By Christina | September 22, 2009

There are almost as many types of yoga as ice cream flavors. Your yoga practice can be relaxing with an emphasis on stretching such as restorative yoga. Vinyasa yoga is more heart rate intensive because you move through postures in a flow of one posture into another using your own body weight for resistance. Power yoga is arguably one of the more challenging yoga practices because the postures require a great deal of strength and stamina to execute them properly.

Yoga is one of my passions. I strongly believe that everyone should incorporate yoga a couple times a week into their regular exercise routines. Every balanced workout program should include cardiovascular endurance, muscular strength and endurance, balance, and flexibility. Yoga is the missing link in most exercise programs.

I have been practicing and teaching yoga for years. My favorite types of yoga are power yoga and vinyasa yoga. If I can practice hot yoga where the room is kept at 100 degrees, even better. The yoga I teach is strong and powerful with a zen component. Tonight, I taught a yoga class that kicked my butt because it was different than the yoga I normally teach.

Iyengar yoga uses props like yoga straps and yoga blocks to assist people with poses and to ensure proper form. What makes Iyengar yoga especially different from other types of yoga is that postures, or asanas as they are called, are held longer than they are usually held. I taught an Iyengar yoga type class tonight without the props. It was a power yoga class where we held each posture longer than what was considered comfortable.

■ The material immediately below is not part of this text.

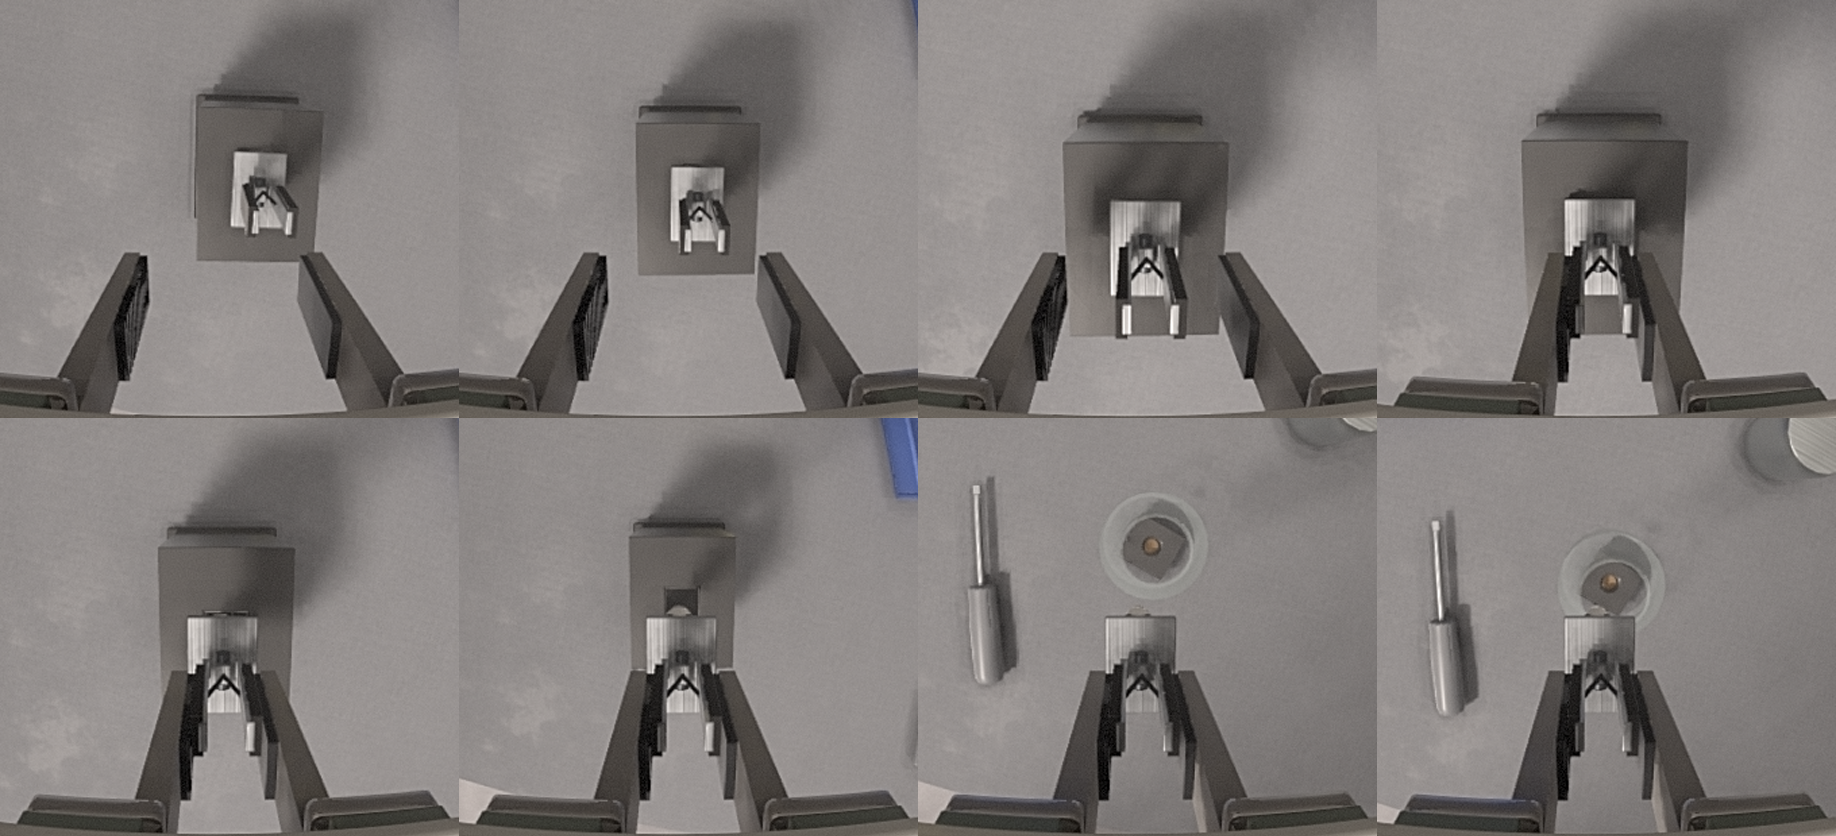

Vinyasa yoga is terrific because you move so quickly through the postures that your heart rate stays elevated throughout the entire practice. Tonight, though, what I found happened when we slowed way down and held each pose, for what felt like an eternity, was that we were able to get deeper into each pose and concentrate on our form. The muscular strength and endurance required to hold each posture was immense and took the whole class out of their comfort zone. As with any exercise, when you change up what you normally do, it takes your exercise to a whole new level and experience. We were sweating, our muscles were shaking, our heart rates were elevated, and our bodies were spent after 75 minutes of intense work.

True yogis might find fusing different types of yoga together disheartening. But, most people are not yoga purists. Simply by injecting a new element into a traditional form of yoga, you can take your yoga practice to a whole new level.